The Howell Lab

Investigates the early stages of age-related neurodegenerative diseases.

Our Research Focus

We apply genetics and genomics approaches to identify fundamental processes involved in the initiation and early propagation of age-related neurodegenerative diseases, focusing on Alzheimer's disease, non-Alzheimer's dementia and glaucoma. Understanding these processes provides the greatest opportunity of therapeutic intervention. Another aim is to combine knowledge from human genetic studies with the strengths of mouse genetics to develop new and improved mouse models for dementias and make them readily available to the scientific community.

Full Scientific Report

Identifying critical early events in Alzheimer's disease (AD)

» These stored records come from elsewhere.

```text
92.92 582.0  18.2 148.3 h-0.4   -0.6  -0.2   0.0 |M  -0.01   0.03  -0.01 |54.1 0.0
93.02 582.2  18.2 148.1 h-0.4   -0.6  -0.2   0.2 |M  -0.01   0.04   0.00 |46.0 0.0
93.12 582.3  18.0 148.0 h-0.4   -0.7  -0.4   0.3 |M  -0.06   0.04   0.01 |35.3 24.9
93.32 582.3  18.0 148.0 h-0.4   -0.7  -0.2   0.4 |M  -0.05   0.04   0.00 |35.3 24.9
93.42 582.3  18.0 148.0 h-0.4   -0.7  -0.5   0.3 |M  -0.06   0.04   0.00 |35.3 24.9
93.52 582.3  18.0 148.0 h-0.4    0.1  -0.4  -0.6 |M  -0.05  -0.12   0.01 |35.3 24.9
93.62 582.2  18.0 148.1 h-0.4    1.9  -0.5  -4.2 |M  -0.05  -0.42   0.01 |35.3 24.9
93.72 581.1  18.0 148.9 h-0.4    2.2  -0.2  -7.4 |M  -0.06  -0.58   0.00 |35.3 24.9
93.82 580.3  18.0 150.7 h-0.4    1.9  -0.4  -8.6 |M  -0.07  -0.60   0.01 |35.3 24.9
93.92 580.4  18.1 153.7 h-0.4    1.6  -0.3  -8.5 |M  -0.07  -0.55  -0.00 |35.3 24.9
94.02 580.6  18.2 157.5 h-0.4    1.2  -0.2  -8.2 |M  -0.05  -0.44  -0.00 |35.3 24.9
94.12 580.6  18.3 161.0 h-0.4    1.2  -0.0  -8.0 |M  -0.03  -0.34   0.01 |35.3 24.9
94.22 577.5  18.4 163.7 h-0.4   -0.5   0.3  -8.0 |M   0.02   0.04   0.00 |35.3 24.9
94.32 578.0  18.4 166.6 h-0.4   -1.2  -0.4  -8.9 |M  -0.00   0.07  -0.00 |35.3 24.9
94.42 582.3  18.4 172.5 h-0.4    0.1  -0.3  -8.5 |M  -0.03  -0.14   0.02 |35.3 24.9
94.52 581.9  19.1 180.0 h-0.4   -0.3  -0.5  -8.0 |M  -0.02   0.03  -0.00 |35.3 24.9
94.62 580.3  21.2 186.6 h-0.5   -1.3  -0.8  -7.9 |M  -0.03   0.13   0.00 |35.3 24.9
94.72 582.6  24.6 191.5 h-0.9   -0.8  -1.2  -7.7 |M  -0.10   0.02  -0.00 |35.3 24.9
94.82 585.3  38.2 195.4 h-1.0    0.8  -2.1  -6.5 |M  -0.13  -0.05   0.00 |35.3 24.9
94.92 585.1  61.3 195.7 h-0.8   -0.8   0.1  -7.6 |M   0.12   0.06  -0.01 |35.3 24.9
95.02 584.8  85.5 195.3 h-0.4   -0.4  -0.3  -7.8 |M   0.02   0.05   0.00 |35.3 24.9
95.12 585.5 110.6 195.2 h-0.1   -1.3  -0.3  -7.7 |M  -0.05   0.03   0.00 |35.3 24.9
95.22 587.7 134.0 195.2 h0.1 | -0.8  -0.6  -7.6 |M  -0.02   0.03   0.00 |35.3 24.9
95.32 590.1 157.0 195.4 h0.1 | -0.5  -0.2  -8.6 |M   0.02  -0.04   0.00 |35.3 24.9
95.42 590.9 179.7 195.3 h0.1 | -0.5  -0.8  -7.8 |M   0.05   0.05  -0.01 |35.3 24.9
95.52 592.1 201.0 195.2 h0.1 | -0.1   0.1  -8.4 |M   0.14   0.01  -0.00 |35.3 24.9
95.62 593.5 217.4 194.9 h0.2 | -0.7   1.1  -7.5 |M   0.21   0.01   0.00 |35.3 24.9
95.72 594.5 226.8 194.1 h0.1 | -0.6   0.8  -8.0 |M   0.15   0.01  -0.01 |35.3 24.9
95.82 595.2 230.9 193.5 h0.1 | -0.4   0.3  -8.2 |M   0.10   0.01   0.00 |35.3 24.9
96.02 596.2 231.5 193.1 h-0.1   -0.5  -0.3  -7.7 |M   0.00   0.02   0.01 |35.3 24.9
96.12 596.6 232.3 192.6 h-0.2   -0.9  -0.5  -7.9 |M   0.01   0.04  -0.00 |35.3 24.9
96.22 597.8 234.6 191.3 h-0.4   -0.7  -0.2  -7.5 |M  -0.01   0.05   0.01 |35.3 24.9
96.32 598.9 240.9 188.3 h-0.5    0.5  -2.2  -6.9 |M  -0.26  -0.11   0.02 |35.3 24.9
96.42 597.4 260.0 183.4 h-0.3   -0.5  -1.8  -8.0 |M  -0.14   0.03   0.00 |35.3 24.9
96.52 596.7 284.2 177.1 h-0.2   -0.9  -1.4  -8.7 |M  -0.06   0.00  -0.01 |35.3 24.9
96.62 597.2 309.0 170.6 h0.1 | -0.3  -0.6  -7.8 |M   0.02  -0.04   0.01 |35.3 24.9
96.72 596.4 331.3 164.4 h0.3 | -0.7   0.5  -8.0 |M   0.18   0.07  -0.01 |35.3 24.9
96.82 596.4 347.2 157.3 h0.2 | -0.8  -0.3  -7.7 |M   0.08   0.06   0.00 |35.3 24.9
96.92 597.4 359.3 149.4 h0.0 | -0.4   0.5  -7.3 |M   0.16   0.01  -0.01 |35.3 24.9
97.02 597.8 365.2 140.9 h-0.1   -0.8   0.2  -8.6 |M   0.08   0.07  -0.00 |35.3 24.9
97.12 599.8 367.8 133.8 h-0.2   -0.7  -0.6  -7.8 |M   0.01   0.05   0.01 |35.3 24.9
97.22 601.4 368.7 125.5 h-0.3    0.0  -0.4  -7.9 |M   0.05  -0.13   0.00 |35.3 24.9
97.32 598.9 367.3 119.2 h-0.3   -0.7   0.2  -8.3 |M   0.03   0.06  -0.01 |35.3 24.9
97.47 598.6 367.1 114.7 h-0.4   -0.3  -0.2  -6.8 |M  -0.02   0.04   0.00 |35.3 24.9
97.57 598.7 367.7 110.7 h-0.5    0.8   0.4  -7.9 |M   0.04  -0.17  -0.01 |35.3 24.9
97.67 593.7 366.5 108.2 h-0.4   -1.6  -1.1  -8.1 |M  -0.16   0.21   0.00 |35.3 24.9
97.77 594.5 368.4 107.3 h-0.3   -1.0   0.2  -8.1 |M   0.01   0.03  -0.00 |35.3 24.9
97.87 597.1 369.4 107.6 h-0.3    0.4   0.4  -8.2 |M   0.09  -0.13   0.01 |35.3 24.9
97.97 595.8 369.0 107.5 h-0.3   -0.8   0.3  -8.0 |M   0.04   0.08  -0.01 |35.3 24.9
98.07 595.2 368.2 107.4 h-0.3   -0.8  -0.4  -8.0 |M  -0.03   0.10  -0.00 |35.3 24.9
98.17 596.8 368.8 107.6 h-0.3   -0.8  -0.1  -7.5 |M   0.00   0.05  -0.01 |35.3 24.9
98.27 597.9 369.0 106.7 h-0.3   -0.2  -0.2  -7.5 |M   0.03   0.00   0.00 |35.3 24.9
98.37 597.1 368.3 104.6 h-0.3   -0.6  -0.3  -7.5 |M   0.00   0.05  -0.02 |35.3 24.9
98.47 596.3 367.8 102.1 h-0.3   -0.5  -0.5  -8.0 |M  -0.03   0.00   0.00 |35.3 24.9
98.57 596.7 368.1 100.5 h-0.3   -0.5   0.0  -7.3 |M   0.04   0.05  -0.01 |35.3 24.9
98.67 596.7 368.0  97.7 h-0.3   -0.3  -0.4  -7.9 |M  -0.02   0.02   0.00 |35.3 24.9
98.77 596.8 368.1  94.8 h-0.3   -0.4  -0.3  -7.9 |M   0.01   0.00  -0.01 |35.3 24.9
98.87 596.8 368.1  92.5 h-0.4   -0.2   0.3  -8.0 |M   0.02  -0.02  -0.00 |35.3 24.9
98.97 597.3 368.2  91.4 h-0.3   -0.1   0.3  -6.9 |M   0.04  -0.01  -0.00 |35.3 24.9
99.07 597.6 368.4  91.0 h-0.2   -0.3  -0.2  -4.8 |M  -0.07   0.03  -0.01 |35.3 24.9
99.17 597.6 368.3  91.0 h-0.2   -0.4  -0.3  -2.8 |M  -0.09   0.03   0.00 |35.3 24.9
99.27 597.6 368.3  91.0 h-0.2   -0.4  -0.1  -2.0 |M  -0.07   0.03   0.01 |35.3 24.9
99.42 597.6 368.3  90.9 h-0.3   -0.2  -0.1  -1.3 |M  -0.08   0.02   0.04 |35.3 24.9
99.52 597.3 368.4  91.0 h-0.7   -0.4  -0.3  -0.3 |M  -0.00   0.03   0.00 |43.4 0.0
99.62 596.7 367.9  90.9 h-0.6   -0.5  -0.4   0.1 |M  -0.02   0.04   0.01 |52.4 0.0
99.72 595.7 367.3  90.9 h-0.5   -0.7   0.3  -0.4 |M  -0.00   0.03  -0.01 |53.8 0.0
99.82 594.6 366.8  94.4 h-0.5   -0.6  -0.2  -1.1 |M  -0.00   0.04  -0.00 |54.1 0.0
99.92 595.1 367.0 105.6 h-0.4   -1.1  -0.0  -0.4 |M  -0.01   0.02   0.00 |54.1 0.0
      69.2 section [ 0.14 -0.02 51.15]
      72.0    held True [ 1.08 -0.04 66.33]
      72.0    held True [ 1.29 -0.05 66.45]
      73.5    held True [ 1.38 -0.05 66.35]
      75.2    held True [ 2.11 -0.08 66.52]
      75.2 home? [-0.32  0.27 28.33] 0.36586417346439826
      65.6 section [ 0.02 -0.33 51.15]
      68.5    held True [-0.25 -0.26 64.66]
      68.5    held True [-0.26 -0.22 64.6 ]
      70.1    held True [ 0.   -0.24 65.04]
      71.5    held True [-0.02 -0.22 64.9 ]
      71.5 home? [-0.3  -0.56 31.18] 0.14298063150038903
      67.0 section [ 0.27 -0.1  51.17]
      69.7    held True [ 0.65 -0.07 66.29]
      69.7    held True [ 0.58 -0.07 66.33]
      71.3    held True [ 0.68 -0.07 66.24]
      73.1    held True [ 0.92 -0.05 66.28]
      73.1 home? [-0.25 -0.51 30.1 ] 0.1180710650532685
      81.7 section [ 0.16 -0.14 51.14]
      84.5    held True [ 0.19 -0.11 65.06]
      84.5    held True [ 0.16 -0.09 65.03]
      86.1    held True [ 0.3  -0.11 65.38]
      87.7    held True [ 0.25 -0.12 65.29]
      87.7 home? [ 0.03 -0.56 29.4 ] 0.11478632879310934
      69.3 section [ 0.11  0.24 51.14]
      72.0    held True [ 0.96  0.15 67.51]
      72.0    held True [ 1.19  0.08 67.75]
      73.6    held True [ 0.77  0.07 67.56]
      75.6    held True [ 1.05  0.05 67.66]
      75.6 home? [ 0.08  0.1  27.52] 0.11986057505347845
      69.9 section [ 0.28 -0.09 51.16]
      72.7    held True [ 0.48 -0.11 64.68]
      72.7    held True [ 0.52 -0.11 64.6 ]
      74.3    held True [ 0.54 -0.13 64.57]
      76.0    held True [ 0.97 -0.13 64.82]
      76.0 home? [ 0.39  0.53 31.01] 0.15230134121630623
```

Current mouse models develop AD-related phenotypes such as plaque deposition and glial activation, but the key early events in the pathogenesis of AD have not been studied. Identifying these early processes will provide novel targets to evaluate for human treatments (Figure 1). We are performing gene expression profiling combined with bioinformatics analyses and subsequent functional tests to determine early molecular processes of AD. I first applied this experimental design to glaucoma, where early pathological events were identified and their importance then tested using both gene knockouts and pharmacological intervention.

Bioinformatics approaches are being used to determine genes and biological processes that change early. Gene profiling datasets of this complexity do not currently exist for AD and will greatly facilitate our understanding of molecular changes that occur prior to its traditionally recognized hallmarks. This work is also likely to order processes that are currently known to be involved in AD but whose timing of activation is unclear. Our long-term goal is to determine the beneficial or damaging role(s) that key early events play using genetically engineered mice.

Gareth Howell

Figure 1: Amyloid-beta plaques first appear in B6.APBTg mice between four and six months of age.To determine the ideal ages at which to perform gene expression profiling, we used the timeframe of AD phenotype development in the cortex. Plaques were visualized using Thioflavin T (seen in blue). The earliest and smallest plaques appear at four months of age.

Developing the next generation of more predictive mouse models for Alzheimer’s disease

Standardizing and improving existing mouse models of AD: Animal models of AD have provided important insights into the pathophysiology of disease and suggested potential avenues for therapies. However, translation of these findings to the clinic has been limited. Therefore, to improve existing models, we are performing standardized behavioral testing on the most popular AD models in collaboration with Genetic Resource Sciences at JAX. We are generating APP/PS1 mice on at least eight genetically diverse strain background to assess whether different genetic backgrounds can improve AD-relevant phenotypes (Figure 2).

Gareth Howell

Figure 2: Phosphorylated Tau is present in D2.APBTg mice. Hyperphosphorylated Tau protein accumulates in neurons. This accumulation is a hallmark phenotype of AD in humans but is rarer in mouse models for AD that overexpress mutant APP and PSEN1. 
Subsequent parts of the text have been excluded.